Hope is a silent revolution for the oppressed, as Yoko Ogawa’s newly translated “The Memory Police” reveals. In the novel, originally published in 1994, Ogawa lays open a hushed defiance against a totalitarian regime by training her prodigious talent on magnifying the efforts of those who persistently but quietly rebel.

The Memory Police, by Yoko Ogawa, Translated by Stephen Snyder.
288 pages
PANTHEON, Fiction.

The book finds our unnamed narrator, a novelist on an unnamed island, dispassionately recording the gradual loss of objects and the memories associated with them. Disappeared items include the mundane, like calendars or candies; the precious, like emeralds or books; and the living, like roses or birds.

Within this diminishing world, a sinister state-sanctioned force, the Memory Police, hunts for the few individuals who cannot forget the missing objects. One was the narrator’s mother, who died in mysterious circumstances after being taken away by the government several years before the story begins.

Juxtaposed between the narrator’s record of her daily life is the manuscript of her current novel about a singer who has lost her voice, trapped in a disquieting relationship with her typing teacher. When the narrator realizes her editor is also one who cannot forget, she sets out to hide him with the help of a trusted neighbor, the Old Man. Their stealthy efforts and steady friendship ultimately reflect humanity’s enduring compassion and capacity to survive.

“I feel that’s what novels are supposed to do. They are supposed to make small voices heard,” Ogawa says. “The little things of everyday life are present in all novels — things that everyone feels, but don’t put into words. I hope that the inner voices of the characters will quietly spread with each person who reads the book.”

Ogawa refers to the original Japanese title, “Hisoyaka na Kessho,” a metaphor for something precious that forms in the dark recesses of suppression, roughly translated to “secret crystallizations.” It’s an idea that has fascinated Ogawa ever since she read a classic of literature.

“‘The Diary of a Young Girl’ is what made me start writing,” says Ogawa, “‘The Memory Police’ was a way of returning to my starting point. Even though Anne Frank was confined in a small space, she became free when she was writing her diary.

“Looking back at what I’ve written so far, I realize that I’ve always written stories about people who are trapped in some way,” Ogawa says. “Although confined in a small space, they develop their own unique perspective of their own world. This novel depicts a hopeless situation, but it also shows that no matter how hard the state tries to control people and rob them of their rights, there is always something that each person holds that belongs only to them that the state can never take away — something hidden deep within.”

Ogawa chose to populate the novel with artists to amplify this creative force within: The writer’s mother was a sculptor, and she writes about a musician.
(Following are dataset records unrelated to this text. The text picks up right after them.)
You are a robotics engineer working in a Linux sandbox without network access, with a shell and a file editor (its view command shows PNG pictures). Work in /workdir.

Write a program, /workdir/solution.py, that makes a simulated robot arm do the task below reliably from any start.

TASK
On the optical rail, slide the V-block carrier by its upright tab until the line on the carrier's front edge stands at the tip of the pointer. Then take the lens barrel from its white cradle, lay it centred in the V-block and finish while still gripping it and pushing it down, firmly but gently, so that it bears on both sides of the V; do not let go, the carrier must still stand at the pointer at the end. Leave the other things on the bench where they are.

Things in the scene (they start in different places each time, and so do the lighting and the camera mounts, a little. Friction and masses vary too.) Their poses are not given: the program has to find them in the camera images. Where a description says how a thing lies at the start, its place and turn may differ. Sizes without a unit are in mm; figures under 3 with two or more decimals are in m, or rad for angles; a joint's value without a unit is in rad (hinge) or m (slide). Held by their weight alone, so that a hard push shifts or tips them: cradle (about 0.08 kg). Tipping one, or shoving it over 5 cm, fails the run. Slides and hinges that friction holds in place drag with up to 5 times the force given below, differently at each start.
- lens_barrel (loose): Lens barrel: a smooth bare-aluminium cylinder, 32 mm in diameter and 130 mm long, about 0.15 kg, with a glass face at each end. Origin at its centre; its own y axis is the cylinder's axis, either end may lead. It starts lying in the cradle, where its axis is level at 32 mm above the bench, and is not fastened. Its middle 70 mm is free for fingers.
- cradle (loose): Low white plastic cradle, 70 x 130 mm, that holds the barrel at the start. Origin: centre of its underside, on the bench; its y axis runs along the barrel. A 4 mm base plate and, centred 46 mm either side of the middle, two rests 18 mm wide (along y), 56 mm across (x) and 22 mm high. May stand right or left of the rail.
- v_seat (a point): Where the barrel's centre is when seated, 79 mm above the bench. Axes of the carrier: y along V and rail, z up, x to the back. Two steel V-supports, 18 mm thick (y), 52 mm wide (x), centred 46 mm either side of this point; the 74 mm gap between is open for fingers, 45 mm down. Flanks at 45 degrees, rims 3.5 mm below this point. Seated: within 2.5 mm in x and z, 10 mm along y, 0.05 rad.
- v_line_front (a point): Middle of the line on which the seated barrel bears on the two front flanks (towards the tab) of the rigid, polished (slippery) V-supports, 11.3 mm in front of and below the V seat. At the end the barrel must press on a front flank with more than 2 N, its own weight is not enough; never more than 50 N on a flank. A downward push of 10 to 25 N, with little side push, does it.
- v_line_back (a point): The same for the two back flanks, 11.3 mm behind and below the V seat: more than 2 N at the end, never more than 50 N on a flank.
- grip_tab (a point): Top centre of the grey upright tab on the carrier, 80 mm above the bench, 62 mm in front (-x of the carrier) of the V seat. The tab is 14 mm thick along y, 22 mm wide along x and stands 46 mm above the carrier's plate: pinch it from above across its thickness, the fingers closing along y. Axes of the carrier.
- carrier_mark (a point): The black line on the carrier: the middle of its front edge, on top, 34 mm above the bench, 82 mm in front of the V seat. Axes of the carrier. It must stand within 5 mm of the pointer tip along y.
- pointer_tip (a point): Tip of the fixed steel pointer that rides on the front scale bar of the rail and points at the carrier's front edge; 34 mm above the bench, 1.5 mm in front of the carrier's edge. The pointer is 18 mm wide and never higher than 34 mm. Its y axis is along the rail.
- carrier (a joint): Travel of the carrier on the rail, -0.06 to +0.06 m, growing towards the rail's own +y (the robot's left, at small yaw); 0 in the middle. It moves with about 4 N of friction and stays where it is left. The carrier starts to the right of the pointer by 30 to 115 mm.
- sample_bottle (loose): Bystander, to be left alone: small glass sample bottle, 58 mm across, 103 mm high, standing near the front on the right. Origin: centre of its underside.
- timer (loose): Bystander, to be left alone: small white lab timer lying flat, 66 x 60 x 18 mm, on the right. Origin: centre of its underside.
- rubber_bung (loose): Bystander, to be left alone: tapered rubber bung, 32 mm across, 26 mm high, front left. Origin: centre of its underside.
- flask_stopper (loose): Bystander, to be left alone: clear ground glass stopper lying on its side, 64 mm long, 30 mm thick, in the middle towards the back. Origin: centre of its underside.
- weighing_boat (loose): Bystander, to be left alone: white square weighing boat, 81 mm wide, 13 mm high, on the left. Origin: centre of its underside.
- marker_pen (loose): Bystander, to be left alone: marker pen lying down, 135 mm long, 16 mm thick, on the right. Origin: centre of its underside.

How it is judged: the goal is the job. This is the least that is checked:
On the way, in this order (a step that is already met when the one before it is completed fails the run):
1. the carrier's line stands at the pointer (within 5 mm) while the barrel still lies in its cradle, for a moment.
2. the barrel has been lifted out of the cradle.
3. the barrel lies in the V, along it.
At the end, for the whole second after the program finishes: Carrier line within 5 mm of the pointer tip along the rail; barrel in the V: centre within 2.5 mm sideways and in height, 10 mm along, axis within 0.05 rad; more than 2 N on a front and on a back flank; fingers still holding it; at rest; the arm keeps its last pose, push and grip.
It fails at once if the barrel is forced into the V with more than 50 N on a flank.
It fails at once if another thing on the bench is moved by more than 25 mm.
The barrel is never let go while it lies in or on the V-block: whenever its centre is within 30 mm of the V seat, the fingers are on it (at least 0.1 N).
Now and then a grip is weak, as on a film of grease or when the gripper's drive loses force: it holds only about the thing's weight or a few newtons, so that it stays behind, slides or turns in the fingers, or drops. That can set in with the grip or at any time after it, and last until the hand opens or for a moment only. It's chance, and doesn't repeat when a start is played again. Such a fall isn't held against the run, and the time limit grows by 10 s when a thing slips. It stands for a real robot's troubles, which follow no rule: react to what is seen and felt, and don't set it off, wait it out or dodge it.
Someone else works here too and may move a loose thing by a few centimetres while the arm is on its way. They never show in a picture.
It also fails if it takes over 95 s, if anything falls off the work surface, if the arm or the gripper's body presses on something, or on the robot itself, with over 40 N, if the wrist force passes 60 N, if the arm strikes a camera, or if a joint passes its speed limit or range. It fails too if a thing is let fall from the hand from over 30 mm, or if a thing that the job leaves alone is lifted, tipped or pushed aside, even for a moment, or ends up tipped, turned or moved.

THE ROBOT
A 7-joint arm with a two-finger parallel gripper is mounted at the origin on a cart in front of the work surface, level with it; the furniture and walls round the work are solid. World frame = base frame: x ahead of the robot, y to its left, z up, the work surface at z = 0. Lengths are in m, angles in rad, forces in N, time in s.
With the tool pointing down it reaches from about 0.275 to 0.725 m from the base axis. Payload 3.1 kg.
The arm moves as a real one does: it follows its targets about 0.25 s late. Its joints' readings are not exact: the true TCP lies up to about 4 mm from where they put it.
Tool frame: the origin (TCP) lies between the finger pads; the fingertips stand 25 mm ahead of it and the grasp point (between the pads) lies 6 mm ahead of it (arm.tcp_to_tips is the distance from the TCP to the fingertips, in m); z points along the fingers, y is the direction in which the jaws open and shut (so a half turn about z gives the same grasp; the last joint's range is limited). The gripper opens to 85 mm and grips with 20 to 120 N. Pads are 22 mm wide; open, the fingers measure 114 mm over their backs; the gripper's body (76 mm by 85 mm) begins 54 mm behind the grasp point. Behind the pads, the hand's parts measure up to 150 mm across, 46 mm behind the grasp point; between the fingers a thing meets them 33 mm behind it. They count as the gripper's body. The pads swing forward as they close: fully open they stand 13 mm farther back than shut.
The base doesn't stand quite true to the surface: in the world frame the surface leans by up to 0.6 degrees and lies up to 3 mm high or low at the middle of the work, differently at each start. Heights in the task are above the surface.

It’s a deliberate contrast to the wall of authoritarian control.

“In our society, people who create things, like artists, are not in a position to make strong social statements,” she says. “They express themselves through their art and live on the fringes of society. They’re not useful. The things that would be the first to go, if people were to pick things to get rid of, would be things that aren’t considered useful — like novels.

“Japanese education is already moving in that direction. If we think this way, then it’s hard to say why literature itself is useful, but to tell the truth, people are generally happiest doing things that aren’t considered useful. I portrayed these characters as artists because it was the sharpest contrast I could think of to the Memory Police.”

Although it took nearly 25 years for the book to be published in English, Ogawa says wryly that “sadness never grows old.” Stephen Snyder, a master craftsman of the macabre who has translated Ryu Murakami and Kanae Minato in addition to other works by Ogawa, renders mesmerizingly direct prose that perfectly mirrors the mundane horror of an oppressed existence where even memory is controlled: “Silence fell around us all, as through we were steeling ourselves for the next disappearance, which would no doubt come — perhaps even tomorrow. So it was that evening came to the island.”

“I’ve gotten to know Snyder quite well though this project and I feel very good about having him do it,” Ogawa says. “The relationship between the writer and the translator is rather unique and we tend to communicate with eye contact since we don’t speak the same language, but we have the novel in common. I’m happy to have found him.”

Typical in Ogawa’s universe, the novel disdains any pat resolution, as her intricate web of surreal tyranny tightens around her trapped characters. Yet she does leave us with hope and the inner voices creatively triumph.

The ending implies that this isn’t the end, but a beginning,” Ogawa says.